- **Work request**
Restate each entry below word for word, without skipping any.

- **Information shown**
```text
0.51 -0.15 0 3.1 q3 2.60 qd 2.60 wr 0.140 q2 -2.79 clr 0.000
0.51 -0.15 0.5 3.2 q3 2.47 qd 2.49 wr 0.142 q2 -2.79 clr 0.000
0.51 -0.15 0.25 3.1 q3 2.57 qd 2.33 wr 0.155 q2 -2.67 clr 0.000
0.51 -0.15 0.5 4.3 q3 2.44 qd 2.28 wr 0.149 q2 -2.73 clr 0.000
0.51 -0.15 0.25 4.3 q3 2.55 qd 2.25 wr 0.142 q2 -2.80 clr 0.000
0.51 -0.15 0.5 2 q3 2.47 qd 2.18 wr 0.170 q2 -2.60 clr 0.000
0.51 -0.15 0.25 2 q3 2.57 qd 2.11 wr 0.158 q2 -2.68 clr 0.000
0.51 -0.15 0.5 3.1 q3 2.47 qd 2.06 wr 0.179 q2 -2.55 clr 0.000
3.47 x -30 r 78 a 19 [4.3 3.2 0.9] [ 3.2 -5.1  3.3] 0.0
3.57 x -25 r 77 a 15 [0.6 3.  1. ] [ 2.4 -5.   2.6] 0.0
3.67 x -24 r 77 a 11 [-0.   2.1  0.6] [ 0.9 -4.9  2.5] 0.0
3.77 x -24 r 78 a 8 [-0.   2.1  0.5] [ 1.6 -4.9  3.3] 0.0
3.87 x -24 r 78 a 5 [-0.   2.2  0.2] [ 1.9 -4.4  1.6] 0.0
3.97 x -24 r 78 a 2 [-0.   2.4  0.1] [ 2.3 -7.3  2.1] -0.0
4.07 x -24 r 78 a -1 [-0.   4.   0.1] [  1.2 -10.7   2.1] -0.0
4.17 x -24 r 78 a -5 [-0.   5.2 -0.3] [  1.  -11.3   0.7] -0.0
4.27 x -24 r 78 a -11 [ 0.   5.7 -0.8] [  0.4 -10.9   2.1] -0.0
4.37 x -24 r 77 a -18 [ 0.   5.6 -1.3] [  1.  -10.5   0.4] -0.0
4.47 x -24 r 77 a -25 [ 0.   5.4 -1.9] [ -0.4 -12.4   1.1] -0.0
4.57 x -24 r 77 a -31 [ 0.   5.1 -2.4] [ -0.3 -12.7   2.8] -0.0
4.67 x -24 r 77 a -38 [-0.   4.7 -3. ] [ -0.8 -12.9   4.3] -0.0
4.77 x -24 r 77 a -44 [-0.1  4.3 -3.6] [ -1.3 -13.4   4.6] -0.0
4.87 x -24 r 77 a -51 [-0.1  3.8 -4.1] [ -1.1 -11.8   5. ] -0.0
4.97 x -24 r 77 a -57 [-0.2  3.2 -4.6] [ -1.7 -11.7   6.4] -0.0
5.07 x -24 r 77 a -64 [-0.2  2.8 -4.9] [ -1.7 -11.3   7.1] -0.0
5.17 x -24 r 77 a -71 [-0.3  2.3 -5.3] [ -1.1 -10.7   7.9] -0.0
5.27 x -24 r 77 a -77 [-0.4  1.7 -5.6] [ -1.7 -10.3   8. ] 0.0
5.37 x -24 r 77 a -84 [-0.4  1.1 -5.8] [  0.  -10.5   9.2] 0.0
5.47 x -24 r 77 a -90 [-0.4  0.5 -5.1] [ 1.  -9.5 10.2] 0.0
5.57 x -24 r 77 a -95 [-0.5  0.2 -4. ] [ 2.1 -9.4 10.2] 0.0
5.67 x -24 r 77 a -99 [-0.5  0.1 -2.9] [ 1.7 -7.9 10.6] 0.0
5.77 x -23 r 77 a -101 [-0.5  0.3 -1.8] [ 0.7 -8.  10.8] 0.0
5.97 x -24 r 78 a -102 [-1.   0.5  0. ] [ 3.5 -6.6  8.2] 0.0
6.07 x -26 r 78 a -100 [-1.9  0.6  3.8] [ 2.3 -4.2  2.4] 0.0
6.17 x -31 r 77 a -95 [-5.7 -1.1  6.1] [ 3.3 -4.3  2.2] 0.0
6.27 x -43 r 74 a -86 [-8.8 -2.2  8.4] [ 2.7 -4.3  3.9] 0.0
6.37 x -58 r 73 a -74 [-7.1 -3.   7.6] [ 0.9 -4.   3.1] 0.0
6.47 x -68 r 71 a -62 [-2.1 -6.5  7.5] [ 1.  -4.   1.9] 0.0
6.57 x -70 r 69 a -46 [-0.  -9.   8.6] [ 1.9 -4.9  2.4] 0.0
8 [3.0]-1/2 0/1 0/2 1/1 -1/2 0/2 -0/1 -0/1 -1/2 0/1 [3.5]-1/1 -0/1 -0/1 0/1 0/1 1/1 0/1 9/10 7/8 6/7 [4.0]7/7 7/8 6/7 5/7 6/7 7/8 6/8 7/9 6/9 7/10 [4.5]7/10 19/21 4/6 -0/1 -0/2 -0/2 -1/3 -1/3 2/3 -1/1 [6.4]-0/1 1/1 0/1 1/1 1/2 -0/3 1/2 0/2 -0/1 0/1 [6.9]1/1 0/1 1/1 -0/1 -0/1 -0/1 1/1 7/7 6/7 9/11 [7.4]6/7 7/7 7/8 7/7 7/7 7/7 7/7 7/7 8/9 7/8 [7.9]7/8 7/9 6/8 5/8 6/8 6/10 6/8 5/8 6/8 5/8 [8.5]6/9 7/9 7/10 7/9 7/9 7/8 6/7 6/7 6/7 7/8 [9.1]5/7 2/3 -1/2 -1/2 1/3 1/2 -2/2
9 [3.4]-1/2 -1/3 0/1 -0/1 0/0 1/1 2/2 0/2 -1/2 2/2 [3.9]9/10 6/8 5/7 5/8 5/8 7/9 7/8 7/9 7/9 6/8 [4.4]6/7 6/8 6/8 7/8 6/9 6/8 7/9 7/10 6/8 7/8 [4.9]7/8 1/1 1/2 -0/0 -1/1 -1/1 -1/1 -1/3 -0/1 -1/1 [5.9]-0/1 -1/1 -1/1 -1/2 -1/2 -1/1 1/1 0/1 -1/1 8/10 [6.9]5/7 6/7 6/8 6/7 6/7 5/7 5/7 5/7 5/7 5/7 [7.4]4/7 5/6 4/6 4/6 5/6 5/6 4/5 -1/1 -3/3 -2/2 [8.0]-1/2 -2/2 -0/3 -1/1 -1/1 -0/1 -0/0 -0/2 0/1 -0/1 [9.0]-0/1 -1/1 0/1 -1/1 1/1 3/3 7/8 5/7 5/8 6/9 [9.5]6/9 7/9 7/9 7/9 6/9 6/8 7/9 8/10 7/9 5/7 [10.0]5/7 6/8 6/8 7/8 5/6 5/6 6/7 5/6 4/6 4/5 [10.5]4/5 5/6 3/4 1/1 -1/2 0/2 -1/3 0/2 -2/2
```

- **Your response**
```text
0.51 -0.15 0 3.1 q3 2.60 qd 2.60 wr 0.140 q2 -2.79 clr 0.000
0.51 -0.15 0.5 3.2 q3 2.47 qd 2.49 wr 0.142 q2 -2.79 clr 0.000
0.51 -0.15 0.25 3.1 q3 2.57 qd 2.33 wr 0.155 q2 -2.67 clr 0.000
0.51 -0.15 0.5 4.3 q3 2.44 qd 2.28 wr 0.149 q2 -2.73 clr 0.000
0.51 -0.15 0.25 4.3 q3 2.55 qd 2.25 wr 0.142 q2 -2.80 clr 0.000
0.51 -0.15 0.5 2 q3 2.47 qd 2.18 wr 0.170 q2 -2.60 clr 0.000
0.51 -0.15 0.25 2 q3 2.57 qd 2.11 wr 0.158 q2 -2.68 clr 0.000
0.51 -0.15 0.5 3.1 q3 2.47 qd 2.06 wr 0.179 q2 -2.55 clr 0.000
3.47 x -30 r 78 a 19 [4.3 3.2 0.9] [ 3.2 -5.1  3.3] 0.0
3.57 x -25 r 77 a 15 [0.6 3.  1. ] [ 2.4 -5.   2.6] 0.0
3.67 x -24 r 77 a 11 [-0.   2.1  0.6] [ 0.9 -4.9  2.5] 0.0
3.77 x -24 r 78 a 8 [-0.   2.1  0.5] [ 1.6 -4.9  3.3] 0.0
3.87 x -24 r 78 a 5 [-0.   2.2  0.2] [ 1.9 -4.4  1.6] 0.0
3.97 x -24 r 78 a 2 [-0.   2.4  0.1] [ 2.3 -7.3  2.1] -0.0
4.07 x -24 r 78 a -1 [-0.   4.   0.1] [  1.2 -10.7   2.1] -0.0
4.17 x -24 r 78 a -5 [-0.   5.2 -0.3] [  1.  -11.3   0.7] -0.0
4.27 x -24 r 78 a -11 [ 0.   5.7 -0.8] [  0.4 -10.9   2.1] -0.0
4.37 x -24 r 77 a -18 [ 0.   5.6 -1.3] [  1.  -10.5   0.4] -0.0
4.47 x -24 r 77 a -25 [ 0.   5.4 -1.9] [ -0.4 -12.4   1.1] -0.0
4.57 x -24 r 77 a -31 [ 0.   5.1 -2.4] [ -0.3 -12.7   2.8] -0.0
4.67 x -24 r 77 a -38 [-0.   4.7 -3. ] [ -0.8 -12.9   4.3] -0.0
4.77 x -24 r 77 a -44 [-0.1  4.3 -3.6] [ -1.3 -13.4   4.6] -0.0
4.87 x -24 r 77 a -51 [-0.1  3.8 -4.1] [ -1.1 -11.8   5. ] -0.0
4.97 x -24 r 77 a -57 [-0.2  3.2 -4.6] [ -1.7 -11.7   6.4] -0.0
5.07 x -24 r 77 a -64 [-0.2  2.8 -4.9] [ -1.7 -11.3   7.1] -0.0
5.17 x -24 r 77 a -71 [-0.3  2.3 -5.3] [ -1.1 -10.7   7.9] -0.0
5.27 x -24 r 77 a -77 [-0.4  1.7 -5.6] [ -1.7 -10.3   8. ] 0.0
5.37 x -24 r 77 a -84 [-0.4  1.1 -5.8] [  0.  -10.5   9.2] 0.0
5.47 x -24 r 77 a -90 [-0.4  0.5 -5.1] [ 1.  -9.5 10.2] 0.0
5.57 x -24 r 77 a -95 [-0.5  0.2 -4. ] [ 2.1 -9.4 10.2] 0.0
5.67 x -24 r 77 a -99 [-0.5  0.1 -2.9] [ 1.7 -7.9 10.6] 0.0
5.77 x -23 r 77 a -101 [-0.5  0.3 -1.8] [ 0.7 -8.  10.8] 0.0
5.97 x -24 r 78 a -102 [-1.   0.5  0. ] [ 3.5 -6.6  8.2] 0.0
6.07 x -26 r 78 a -100 [-1.9  0.6  3.8] [ 2.3 -4.2  2.4] 0.0
6.17 x -31 r 77 a -95 [-5.7 -1.1  6.1] [ 3.3 -4.3  2.2] 0.0
6.27 x -43 r 74 a -86 [-8.8 -2.2  8.4] [ 2.7 -4.3  3.9] 0.0
6.37 x -58 r 73 a -74 [-7.1 -3.   7.6] [ 0.9 -4.   3.1] 0.0
6.47 x -68 r 71 a -62 [-2.1 -6.5  7.5] [ 1.  -4.   1.9] 0.0
6.57 x -70 r 69 a -46 [-0.  -9.   8.6] [ 1.9 -4.9  2.4] 0.0
8 [3.0]-1/2 0/1 0/2 1/1 -1/2 0/2 -0/1 -0/1 -1/2 0/1 [3.5]-1/1 -0/1 -0/1 0/1 0/1 1/1 0/1 9/10 7/8 6/7 [4.0]7/7 7/8 6/7 5/7 6/7 7/8 6/8 7/9 6/9 7/10 [4.5]7/10 19/21 4/6 -0/1 -0/2 -0/2 -1/3 -1/3 2/3 -1/1 [6.4]-0/1 1/1 0/1 1/1 1/2 -0/3 1/2 0/2 -0/1 0/1 [6.9]1/1 0/1 1/1 -0/1 -0/1 -0/1 1/1 7/7 6/7 9/11 [7.4]6/7 7/7 7/8 7/7 7/7 7/7 7/7 7/7 8/9 7/8 [7.9]7/8 7/9 6/8 5/8 6/8 6/10 6/8 5/8 6/8 5/8 [8.5]6/9 7/9 7/10 7/9 7/9 7/8 6/7 6/7 6/7 7/8 [9.1]5/7 2/3 -1/2 -1/2 1/3 1/2 -2/2
9 [3.4]-1/2 -1/3 0/1 -0/1 0/0 1/1 2/2 0/2 -1/2 2/2 [3.9]9/10 6/8 5/7 5/8 5/8 7/9 7/8 7/9 7/9 6/8 [4.4]6/7 6/8 6/8 7/8 6/9 6/8 7/9 7/10 6/8 7/8 [4.9]7/8 1/1 1/2 -0/0 -1/1 -1/1 -1/1 -1/3 -0/1 -1/1 [5.9]-0/1 -1/1 -1/1 -1/2 -1/2 -1/1 1/1 0/1 -1/1 8/10 [6.9]5/7 6/7 6/8 6/7 6/7 5/7 5/7 5/7 5/7 5/7 [7.4]4/7 5/6 4/6 4/6 5/6 5/6 4/5 -1/1 -3/3 -2/2 [8.0]-1/2 -2/2 -0/3 -1/1 -1/1 -0/1 -0/0 -0/2 0/1 -0/1 [9.0]-0/1 -1/1 0/1 -1/1 1/1 3/3 7/8 5/7 5/8 6/9 [9.5]6/9 7/9 7/9 7/9 6/9 6/8 7/9 8/10 7/9 5/7 [10.0]5/7 6/8 6/8 7/8 5/6 5/6 6/7 5/6 4/6 4/5 [10.5]4/5 5/6 3/4 1/1 -1/2 0/2 -1/3 0/2 -2/2
```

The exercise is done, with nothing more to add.